My boss didn't care what the reasons were for my screw-up; it's my job to NOT screw up. If the error was completely out of my control, then giving the reasons is appropriate. But if I could avoid it (by preparing better, by doing a better job of proofreading, by being more aggressive in following up with people, etc), then I think an apology is appropriate. I was pretty proud of myself for making this change, because it's VERY hard for me to admit I've made a mistake, and I always tried to explain them away instead.

So this is what I told my aunts, and one of them responded, "It took me till I was 40 to figure that out. Be glad you got a 15 year head start!"

Long response, I know, but this happened like three weeks ago, so it's been on my mind!
[info]worldforawhile wrote:
Nov. 26th, 2007 05:18 am (UTC)
Interesting. I see what you're saying, also because it's hard for me to admit I made a mistake (or, at least it used to be--I think I'm sort of over that now). I don't see my reason-giving as explaining away, but I can see how someone else might see it that way.

In fact, I like that approach: "I'm sorry AND I'll fix it." Not "I'm sorry" as a preface to my real message, which is "I'll fix it", but both together.
[info]aoneal79 wrote:
Nov. 26th, 2007 05:18 am (UTC)
"So this is what I told my aunts, and one of them responded, 'It took me till I was 40 to figure that out. Be glad you got a 15 year head start!'"

I agree 100%. This stuff comes with time. I think when we're new to a job/career/etc we tend to take things more personally. After you gain confidence, however, apologies are less of a "hit."
[info]worldforawhile wrote:
Nov. 26th, 2007 05:37 am (UTC)
I never felt like the apology itself was the hit, though--it was me having to admit that I made a mistake and could do something better that was the rough part. I'm perrrrfect! I couldn't possibly do anything wrong, because I sprung fully-formed from a Unicorn of Rightness! And that was something I always did. The apology part just felt/feels silly and redundant.
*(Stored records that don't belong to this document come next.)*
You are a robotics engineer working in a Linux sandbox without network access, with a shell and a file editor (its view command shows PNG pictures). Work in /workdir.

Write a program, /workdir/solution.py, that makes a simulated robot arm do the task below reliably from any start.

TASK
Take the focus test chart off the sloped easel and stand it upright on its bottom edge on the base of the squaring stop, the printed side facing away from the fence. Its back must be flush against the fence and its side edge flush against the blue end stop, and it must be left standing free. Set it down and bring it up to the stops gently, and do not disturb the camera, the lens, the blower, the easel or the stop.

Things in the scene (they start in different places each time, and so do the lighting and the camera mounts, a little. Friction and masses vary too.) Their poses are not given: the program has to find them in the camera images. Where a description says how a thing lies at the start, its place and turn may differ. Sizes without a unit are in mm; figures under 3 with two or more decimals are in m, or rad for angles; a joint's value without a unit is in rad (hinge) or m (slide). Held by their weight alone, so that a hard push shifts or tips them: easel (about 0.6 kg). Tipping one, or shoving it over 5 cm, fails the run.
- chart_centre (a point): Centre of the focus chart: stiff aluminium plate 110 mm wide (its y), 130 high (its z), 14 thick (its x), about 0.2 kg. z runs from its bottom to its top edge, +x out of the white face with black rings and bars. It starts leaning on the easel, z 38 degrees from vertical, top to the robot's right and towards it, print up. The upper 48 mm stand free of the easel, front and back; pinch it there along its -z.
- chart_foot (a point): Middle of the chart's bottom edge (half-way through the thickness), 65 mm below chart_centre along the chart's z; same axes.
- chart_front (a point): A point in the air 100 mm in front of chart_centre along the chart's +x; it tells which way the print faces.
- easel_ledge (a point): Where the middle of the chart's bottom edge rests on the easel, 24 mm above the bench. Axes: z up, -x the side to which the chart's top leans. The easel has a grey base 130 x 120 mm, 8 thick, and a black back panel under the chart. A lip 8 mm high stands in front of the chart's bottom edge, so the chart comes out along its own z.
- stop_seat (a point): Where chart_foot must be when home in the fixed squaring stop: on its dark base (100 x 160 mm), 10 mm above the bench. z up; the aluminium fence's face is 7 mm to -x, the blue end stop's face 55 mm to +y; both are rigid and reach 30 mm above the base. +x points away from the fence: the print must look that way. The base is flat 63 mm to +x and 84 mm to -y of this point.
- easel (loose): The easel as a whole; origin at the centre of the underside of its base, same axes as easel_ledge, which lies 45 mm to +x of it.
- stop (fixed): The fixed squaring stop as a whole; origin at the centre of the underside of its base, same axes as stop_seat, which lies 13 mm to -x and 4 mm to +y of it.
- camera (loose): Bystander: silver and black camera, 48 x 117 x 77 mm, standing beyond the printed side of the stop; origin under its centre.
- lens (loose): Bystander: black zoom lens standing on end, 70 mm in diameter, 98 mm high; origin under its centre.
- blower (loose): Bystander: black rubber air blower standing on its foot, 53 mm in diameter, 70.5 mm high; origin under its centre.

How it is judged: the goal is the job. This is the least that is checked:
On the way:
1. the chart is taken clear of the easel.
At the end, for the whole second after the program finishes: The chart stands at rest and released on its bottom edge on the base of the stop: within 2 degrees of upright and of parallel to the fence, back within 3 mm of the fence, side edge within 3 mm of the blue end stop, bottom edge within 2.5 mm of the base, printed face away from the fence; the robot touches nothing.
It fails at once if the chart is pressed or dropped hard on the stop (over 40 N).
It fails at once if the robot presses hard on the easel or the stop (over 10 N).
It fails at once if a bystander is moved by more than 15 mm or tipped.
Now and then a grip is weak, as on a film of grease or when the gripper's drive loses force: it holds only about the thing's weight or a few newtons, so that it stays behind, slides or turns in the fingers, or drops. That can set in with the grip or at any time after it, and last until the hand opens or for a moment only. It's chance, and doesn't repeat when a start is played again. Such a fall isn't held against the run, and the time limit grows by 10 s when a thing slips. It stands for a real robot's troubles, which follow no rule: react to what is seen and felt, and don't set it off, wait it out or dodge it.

I guess it DOES kind of seem like weakness to me in that it feels like taking the easy way out. Which might be weird of me to think. Like I said elsewhere, "I'm sorry" (to me) is the sort of thing I say when I can't actually help out or fix anything. The last resort!
[info]aoneal79 wrote:
Nov. 26th, 2007 05:46 am (UTC)
"The apology part just felt/feels silly and redundant."

From the employee, yes. From the manager, maybe not. :)

Wah. Two oicemails lost in the ether - and yes, to your cell phone :(
[info]juliamac wrote:
Nov. 26th, 2007 02:39 pm (UTC)
I own a paint-your-own pottery shop, and occassionally accidents happen. It bugs me to no end that when someone who works for me breaks something and doesn't apologize. They tell me what happened and fix it, but they don't seem to care to apologize. Yes, I am annoyed by this.

First, it's the money. Every time something is broken and we have to replace it for free, it means that the next 10 items are sold at a 10% discount. I'm in business, and so if they break something that costs me money, I'm annoyed. I don't take it out of their paychecks, but it does come off any bonus. I had one employee drop of a box of platters... which could have been sold for $360. And she said "oops".

Second, and this is specific to my store, but HOW RUDE! The coffee mug you just broke was made in Italy, shipped to my distributor, ordered by me, unpacked and put on our shelf, picked out by our customer, painted with care, and then, after all that, YOU BROKE IT?

I do make the employee who broke the item call the customer. They don't dare not apologize to the customer, but they still don't seem to apologize to me.

Wow, and now I'm going to apologize for making this so long.
[info]fonny wrote:
Nov. 27th, 2007 01:02 am (UTC)
What I want to know is, where did you learn "biff it"? I've never heard it before.
[info]worldforawhile wrote:
Nov. 27th, 2007 04:26 am (UTC)
Ummm. . .I don't know! It's probably one of my antiquated Midwesternisms that I got from my mom, like "for crying out loud!"